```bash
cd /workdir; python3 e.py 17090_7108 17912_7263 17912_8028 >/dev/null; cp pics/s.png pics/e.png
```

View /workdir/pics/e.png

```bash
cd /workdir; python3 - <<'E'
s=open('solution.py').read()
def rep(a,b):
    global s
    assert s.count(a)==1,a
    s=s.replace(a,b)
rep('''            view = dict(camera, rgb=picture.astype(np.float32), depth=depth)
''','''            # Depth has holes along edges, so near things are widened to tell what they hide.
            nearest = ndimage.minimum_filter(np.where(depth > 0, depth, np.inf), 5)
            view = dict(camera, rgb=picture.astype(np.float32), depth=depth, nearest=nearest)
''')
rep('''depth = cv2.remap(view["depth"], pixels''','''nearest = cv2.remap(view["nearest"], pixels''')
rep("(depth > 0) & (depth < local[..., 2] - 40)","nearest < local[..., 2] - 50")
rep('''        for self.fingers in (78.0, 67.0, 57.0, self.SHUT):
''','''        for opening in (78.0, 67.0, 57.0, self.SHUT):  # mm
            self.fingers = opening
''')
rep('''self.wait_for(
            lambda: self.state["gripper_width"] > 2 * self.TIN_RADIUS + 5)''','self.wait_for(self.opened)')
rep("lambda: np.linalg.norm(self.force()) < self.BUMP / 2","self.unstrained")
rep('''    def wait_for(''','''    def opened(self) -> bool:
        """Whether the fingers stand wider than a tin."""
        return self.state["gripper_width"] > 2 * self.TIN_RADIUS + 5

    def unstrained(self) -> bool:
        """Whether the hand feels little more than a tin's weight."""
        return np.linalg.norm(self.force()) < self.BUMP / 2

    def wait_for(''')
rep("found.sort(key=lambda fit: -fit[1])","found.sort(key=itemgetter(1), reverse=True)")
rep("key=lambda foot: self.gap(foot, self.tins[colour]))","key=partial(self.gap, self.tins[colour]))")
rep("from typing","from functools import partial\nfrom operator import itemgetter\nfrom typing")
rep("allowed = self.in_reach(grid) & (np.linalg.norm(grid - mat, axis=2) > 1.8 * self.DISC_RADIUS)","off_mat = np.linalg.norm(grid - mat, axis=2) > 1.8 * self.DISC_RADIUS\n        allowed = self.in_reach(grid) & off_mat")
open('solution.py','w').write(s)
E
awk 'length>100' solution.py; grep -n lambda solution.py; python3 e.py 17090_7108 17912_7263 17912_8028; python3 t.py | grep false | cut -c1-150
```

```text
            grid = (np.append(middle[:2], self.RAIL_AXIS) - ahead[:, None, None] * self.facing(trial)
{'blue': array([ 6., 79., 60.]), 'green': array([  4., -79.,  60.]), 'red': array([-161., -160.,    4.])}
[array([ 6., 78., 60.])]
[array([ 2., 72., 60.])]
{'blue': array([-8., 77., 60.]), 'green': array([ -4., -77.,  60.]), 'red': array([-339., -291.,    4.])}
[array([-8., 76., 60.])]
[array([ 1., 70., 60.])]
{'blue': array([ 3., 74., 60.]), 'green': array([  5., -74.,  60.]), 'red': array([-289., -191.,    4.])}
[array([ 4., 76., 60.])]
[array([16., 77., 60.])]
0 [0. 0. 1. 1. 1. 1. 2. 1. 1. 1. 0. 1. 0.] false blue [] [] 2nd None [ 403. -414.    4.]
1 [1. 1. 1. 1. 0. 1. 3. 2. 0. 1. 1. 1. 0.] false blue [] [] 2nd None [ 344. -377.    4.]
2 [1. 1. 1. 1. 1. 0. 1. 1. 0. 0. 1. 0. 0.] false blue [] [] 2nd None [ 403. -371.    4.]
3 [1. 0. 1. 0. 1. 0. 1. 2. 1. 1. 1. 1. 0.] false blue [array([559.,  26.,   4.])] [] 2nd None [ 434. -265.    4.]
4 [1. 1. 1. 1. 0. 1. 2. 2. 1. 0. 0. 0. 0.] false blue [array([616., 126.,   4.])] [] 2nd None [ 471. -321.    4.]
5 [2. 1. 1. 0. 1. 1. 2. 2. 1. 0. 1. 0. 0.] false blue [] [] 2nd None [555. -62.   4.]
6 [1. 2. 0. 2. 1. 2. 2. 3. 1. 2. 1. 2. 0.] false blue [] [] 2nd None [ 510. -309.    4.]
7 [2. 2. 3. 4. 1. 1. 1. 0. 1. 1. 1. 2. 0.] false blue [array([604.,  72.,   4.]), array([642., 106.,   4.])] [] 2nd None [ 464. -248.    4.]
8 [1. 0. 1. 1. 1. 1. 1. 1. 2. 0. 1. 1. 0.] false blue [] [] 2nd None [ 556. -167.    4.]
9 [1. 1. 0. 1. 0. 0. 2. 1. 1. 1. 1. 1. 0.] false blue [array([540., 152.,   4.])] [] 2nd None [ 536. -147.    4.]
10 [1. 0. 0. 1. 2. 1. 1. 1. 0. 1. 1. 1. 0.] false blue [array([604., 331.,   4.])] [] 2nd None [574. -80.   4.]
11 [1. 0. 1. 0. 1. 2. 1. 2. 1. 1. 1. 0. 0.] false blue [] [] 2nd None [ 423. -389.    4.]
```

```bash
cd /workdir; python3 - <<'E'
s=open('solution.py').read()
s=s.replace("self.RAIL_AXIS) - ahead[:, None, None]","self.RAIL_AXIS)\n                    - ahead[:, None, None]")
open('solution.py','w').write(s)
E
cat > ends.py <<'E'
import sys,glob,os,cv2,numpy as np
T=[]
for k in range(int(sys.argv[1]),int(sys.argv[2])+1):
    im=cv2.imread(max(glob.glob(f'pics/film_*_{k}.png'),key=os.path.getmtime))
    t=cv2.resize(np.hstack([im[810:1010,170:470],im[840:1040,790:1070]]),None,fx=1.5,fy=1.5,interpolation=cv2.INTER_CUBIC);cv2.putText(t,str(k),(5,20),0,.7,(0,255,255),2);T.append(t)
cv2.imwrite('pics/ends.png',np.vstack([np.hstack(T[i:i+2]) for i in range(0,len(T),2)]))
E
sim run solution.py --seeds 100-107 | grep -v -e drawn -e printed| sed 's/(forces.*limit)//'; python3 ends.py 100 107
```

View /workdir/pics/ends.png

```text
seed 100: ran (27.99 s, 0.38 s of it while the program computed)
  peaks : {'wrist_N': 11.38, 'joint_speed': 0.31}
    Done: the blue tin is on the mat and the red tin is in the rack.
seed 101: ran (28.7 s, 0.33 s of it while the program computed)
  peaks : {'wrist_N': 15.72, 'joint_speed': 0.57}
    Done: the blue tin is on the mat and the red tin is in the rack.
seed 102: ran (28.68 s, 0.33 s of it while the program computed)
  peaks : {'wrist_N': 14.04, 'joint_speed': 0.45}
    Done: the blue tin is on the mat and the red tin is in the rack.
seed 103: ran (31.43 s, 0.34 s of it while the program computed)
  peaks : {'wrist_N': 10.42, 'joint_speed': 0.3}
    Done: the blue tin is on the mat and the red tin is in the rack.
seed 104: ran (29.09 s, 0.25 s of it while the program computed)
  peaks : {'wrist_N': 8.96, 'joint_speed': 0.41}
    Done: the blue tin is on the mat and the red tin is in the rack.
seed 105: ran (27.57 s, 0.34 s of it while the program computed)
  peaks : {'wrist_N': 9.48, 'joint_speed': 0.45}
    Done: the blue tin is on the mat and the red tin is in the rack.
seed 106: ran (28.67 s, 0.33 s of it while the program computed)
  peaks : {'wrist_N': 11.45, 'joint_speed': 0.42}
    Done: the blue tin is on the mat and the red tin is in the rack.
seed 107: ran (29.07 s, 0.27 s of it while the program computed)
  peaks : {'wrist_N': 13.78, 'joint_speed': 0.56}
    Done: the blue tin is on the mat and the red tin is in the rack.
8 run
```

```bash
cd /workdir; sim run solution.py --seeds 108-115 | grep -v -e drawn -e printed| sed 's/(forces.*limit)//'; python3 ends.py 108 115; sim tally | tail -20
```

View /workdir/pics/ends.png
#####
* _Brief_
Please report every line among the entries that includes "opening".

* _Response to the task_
''','''        for opening in (78.0, 67.0, 57.0, self.SHUT):  # mm
            self.fingers = opening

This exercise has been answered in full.